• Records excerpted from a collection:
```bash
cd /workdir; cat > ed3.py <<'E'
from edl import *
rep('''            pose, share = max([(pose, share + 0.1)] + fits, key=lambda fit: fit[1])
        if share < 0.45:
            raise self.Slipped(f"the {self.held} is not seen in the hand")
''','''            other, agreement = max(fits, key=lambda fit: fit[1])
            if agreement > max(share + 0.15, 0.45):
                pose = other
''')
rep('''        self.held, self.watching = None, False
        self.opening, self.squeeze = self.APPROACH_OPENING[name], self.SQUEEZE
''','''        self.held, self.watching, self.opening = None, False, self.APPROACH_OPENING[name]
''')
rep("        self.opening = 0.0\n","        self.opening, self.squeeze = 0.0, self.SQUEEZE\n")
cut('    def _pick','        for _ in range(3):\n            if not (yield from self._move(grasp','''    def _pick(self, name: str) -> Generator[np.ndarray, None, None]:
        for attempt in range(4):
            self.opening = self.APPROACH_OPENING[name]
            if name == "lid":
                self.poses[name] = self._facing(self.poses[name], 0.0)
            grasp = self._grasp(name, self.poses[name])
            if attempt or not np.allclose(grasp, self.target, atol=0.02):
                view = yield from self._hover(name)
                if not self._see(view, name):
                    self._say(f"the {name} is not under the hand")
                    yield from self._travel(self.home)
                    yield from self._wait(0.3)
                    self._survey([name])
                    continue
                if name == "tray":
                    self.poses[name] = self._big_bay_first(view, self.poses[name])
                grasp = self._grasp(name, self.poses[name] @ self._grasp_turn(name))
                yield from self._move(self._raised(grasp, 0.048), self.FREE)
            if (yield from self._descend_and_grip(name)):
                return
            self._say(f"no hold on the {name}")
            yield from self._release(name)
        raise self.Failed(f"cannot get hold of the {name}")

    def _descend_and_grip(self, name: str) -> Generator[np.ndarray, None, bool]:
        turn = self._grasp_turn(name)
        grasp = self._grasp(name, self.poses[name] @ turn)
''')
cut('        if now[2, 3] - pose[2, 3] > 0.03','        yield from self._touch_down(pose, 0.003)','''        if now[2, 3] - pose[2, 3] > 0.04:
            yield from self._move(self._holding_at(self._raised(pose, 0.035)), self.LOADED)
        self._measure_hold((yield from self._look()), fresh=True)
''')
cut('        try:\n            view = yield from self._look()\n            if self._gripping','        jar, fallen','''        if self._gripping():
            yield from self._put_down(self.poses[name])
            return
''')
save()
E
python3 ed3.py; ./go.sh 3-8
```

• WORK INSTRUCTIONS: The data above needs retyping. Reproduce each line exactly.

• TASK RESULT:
```bash
cd /workdir; cat > ed3.py <<'E'
from edl import *
rep('''            pose, share = max([(pose, share + 0.1)] + fits, key=lambda fit: fit[1])
        if share < 0.45:
            raise self.Slipped(f"the {self.held} is not seen in the hand")
''','''            other, agreement = max(fits, key=lambda fit: fit[1])
            if agreement > max(share + 0.15, 0.45):
                pose = other
''')
rep('''        self.held, self.watching = None, False
        self.opening, self.squeeze = self.APPROACH_OPENING[name], self.SQUEEZE
''','''        self.held, self.watching, self.opening = None, False, self.APPROACH_OPENING[name]
''')
rep("        self.opening = 0.0\n","        self.opening, self.squeeze = 0.0, self.SQUEEZE\n")
cut('    def _pick','        for _ in range(3):\n            if not (yield from self._move(grasp','''    def _pick(self, name: str) -> Generator[np.ndarray, None, None]:
        for attempt in range(4):
            self.opening = self.APPROACH_OPENING[name]
            if name == "lid":
                self.poses[name] = self._facing(self.poses[name], 0.0)
            grasp = self._grasp(name, self.poses[name])
            if attempt or not np.allclose(grasp, self.target, atol=0.02):
                view = yield from self._hover(name)
                if not self._see(view, name):
                    self._say(f"the {name} is not under the hand")
                    yield from self._travel(self.home)
                    yield from self._wait(0.3)
                    self._survey([name])
                    continue
                if name == "tray":
                    self.poses[name] = self._big_bay_first(view, self.poses[name])
                grasp = self._grasp(name, self.poses[name] @ self._grasp_turn(name))
                yield from self._move(self._raised(grasp, 0.048), self.FREE)
            if (yield from self._descend_and_grip(name)):
                return
            self._say(f"no hold on the {name}")
            yield from self._release(name)
        raise self.Failed(f"cannot get hold of the {name}")

    def _descend_and_grip(self, name: str) -> Generator[np.ndarray, None, bool]:
        turn = self._grasp_turn(name)
        grasp = self._grasp(name, self.poses[name] @ turn)
''')
cut('        if now[2, 3] - pose[2, 3] > 0.03','        yield from self._touch_down(pose, 0.003)','''        if now[2, 3] - pose[2, 3] > 0.04:
            yield from self._move(self._holding_at(self._raised(pose, 0.035)), self.LOADED)
        self._measure_hold((yield from self._look()), fresh=True)
''')
cut('        try:\n            view = yield from self._look()\n            if self._gripping','        jar, fallen','''        if self._gripping():
            yield from self._put_down(self.poses[name])
            return
''')
save()
E
python3 ed3.py; ./go.sh 3-8
```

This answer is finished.